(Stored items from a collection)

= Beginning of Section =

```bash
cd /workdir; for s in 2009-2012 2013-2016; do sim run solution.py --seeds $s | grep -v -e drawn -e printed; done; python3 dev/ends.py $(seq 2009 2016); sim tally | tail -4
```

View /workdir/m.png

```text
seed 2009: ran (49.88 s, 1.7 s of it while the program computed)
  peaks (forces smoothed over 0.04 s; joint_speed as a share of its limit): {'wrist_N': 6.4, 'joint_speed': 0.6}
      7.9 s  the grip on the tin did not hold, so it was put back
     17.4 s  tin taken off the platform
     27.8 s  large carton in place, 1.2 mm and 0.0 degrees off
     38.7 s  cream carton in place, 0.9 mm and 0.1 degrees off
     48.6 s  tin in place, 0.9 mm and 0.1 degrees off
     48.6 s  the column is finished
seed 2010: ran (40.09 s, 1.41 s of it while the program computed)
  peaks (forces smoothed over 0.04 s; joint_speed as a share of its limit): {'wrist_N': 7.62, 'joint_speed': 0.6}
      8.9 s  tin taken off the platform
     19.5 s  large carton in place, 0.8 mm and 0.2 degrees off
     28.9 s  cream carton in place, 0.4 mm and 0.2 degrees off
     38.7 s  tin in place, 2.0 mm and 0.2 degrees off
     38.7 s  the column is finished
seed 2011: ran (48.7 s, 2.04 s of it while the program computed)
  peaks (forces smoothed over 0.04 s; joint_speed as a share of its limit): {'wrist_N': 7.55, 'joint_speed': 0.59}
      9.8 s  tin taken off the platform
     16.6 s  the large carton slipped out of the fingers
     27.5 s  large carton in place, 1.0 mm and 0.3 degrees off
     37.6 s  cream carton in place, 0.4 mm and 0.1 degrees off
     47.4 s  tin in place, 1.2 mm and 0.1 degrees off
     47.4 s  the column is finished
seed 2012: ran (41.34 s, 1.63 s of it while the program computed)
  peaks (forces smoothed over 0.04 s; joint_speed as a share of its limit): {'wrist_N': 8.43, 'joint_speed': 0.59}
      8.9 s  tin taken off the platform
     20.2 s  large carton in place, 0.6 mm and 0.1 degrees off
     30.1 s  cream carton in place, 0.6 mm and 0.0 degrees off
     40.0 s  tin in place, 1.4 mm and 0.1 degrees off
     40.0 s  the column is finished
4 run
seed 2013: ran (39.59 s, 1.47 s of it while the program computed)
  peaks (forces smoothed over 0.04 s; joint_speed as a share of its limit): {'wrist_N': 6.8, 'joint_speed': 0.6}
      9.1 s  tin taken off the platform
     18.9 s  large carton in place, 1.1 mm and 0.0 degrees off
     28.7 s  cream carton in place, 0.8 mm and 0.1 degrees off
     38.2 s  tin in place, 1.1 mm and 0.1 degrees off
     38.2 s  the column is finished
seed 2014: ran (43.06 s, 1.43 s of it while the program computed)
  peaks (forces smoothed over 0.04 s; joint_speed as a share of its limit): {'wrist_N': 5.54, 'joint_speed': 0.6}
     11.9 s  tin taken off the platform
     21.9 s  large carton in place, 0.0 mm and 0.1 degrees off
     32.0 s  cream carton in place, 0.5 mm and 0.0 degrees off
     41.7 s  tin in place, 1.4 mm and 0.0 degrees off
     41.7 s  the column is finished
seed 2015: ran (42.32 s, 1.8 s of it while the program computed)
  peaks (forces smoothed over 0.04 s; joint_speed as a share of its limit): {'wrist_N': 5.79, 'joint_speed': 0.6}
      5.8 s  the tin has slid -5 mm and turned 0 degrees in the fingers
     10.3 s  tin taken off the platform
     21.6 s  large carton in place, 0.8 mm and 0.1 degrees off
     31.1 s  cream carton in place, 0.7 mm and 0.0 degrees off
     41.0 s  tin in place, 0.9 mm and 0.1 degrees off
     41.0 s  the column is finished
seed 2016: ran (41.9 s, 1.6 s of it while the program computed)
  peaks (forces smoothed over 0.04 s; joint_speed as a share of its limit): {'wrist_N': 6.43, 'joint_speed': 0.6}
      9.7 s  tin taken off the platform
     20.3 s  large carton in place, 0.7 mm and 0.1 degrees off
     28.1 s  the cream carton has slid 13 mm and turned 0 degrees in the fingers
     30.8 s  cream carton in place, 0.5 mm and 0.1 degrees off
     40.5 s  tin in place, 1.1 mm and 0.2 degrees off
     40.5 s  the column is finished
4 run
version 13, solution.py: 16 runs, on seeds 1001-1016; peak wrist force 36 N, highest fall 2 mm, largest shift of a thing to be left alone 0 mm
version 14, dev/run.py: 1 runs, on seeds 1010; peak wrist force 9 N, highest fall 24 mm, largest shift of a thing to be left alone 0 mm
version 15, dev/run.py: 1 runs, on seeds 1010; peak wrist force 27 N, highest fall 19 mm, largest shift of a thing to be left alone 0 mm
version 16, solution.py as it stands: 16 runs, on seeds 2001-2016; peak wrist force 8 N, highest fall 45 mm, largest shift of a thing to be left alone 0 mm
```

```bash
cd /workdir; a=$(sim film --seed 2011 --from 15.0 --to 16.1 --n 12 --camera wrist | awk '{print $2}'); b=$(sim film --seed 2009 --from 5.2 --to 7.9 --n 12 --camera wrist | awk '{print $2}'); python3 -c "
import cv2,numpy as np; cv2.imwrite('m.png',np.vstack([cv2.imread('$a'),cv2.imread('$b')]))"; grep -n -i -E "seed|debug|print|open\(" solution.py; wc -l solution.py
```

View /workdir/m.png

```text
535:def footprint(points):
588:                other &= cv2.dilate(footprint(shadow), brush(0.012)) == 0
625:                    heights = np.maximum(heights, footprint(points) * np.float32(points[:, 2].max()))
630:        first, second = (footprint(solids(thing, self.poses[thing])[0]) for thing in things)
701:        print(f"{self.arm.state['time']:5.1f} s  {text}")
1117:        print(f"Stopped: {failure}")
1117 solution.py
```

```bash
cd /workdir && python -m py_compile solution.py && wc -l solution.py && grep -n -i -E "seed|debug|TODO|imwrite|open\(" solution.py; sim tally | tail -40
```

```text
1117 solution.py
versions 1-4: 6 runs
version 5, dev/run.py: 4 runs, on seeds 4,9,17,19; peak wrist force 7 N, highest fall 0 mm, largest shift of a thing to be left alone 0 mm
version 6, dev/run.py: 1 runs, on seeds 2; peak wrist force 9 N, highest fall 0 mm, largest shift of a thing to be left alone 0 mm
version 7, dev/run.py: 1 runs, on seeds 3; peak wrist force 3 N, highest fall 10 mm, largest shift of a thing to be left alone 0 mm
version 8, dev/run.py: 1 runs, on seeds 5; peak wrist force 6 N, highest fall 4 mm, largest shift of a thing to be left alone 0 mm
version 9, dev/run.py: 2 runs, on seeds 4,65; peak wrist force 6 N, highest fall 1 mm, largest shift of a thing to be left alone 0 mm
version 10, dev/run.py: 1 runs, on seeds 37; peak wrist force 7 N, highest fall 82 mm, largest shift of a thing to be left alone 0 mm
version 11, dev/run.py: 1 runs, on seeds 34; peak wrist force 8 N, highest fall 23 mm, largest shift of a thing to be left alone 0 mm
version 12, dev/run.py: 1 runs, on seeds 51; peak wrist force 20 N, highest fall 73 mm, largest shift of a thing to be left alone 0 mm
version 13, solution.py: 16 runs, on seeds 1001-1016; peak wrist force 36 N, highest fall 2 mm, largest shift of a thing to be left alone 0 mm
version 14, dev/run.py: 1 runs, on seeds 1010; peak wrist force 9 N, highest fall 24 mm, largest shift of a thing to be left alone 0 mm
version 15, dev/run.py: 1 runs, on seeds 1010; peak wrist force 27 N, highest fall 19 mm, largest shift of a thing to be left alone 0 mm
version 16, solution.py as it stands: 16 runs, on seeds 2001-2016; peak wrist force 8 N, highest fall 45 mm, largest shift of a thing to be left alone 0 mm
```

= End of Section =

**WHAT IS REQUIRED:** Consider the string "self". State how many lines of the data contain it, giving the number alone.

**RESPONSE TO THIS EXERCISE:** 2